In assessing how such digital collectives have sought to promote social change through creating communicative environments which de-center the curator and destabilize hierarchy, Trebor Sholz’s chapter on the nature and dynamics of extreme sharing in networks is, especially, interesting as are the other chapters which theorize notions of dematerialization and immateriality.

In all this, there is, in my view, a problem about the assumed democratic nature of this new networked method for curating the immaterial. Can a democratic, read collaborative community, effectively curate through partly automated self- generative digital filter-feeding? Is it not inherently problematic to argue that these largely amateur curators are democratic information managers while professional curators are authoritarian gate-keepers? Is the issue of curatorship really ultimately reducible to control versus freedom?

Few museum professionals today would argue against the idea that curatorship should be open to creative collaboration and contestation. Yet at the end of the day, a curator must curate. Their task is to make informed decisions and today, whatever they do, controversy is inevitable. In fact, this dissent is the true measure of the 20th Century democratization of art.

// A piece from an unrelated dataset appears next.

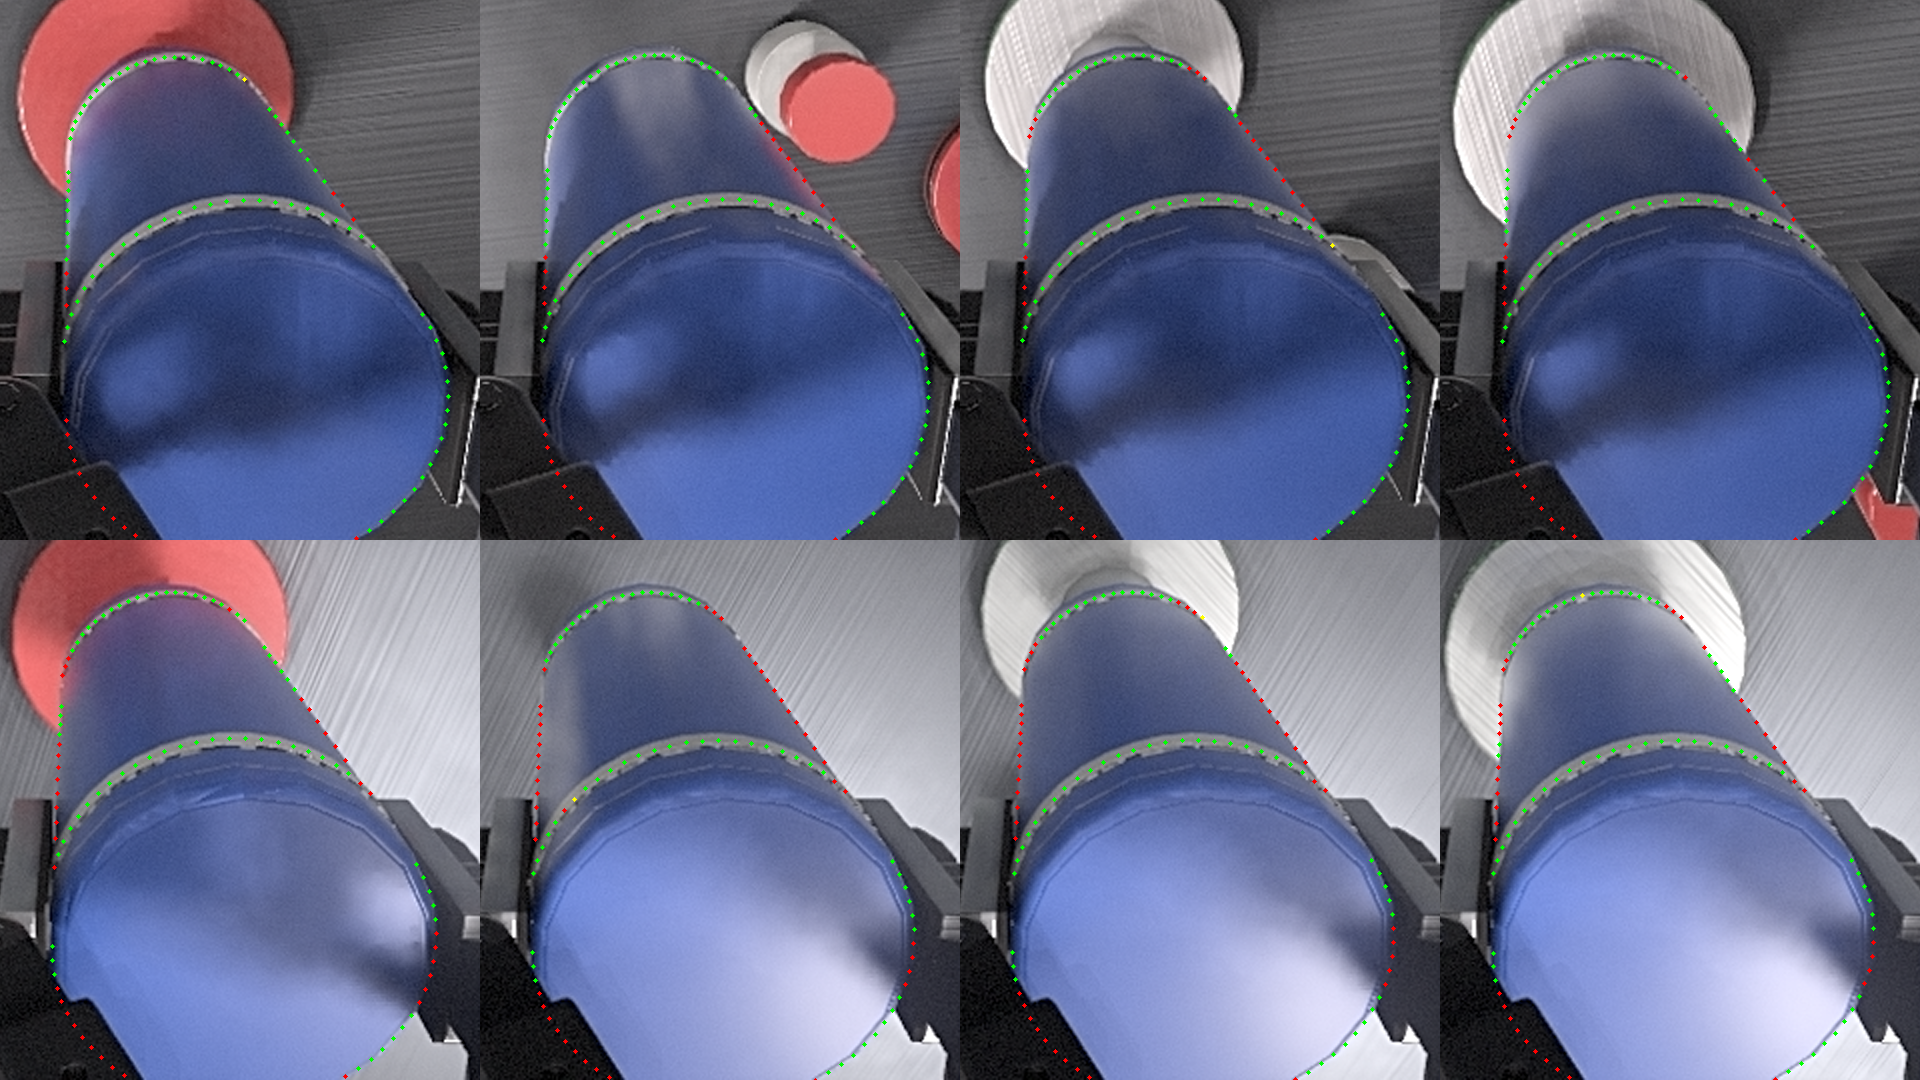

In the final analysis, despite the books apparently emancipatory aim, it is debatable whether democratically minded digital filter-feeders differ fundamentally from their traditional predecessors working in formal institutions. Why? All curators have to describe, classify and re-contextualize artistic object (and processes) whether they are material or immaterial. All curators remain managers of symbolic information. Worse still, in these networked systems, in performing "filtering" functions and "highlighting" "best works", are not these small teams of like-minded curators not merely recapitulating the much maligned role of the traditional curator? Moreover, though "open" communicative platforms surely promote greater participation and information sharing, especially in terms of blogging and reduced curatorial control, contrary to the ideals expressed here, they remain unable to affect real social and institutional change - never mind over-ride the curatorial conceit that they are less guilty of authoritarian judgment by having somehow arrived at a collective democratic decision as to what constitutes the "best work".

Curators are damned if they do and damned if they don’t. They must operate according to the St Peter Principle, making informed though ultimately subjective decisions. Should such professional curators be replaced by filter feeding protocols and democratically managed machines? I think not. To parasitize one creative idea in this book, that is, the semantic linkages between the words curate, cure and curare, curating like curare, if modified and applied in the right dose and distributive contexts, can either educate or irritate. But someone is going to have to make the unpleasant decision as to what is "good" and who is in and what is "bad" and who is out - unless the new digital democrats throw out the filter.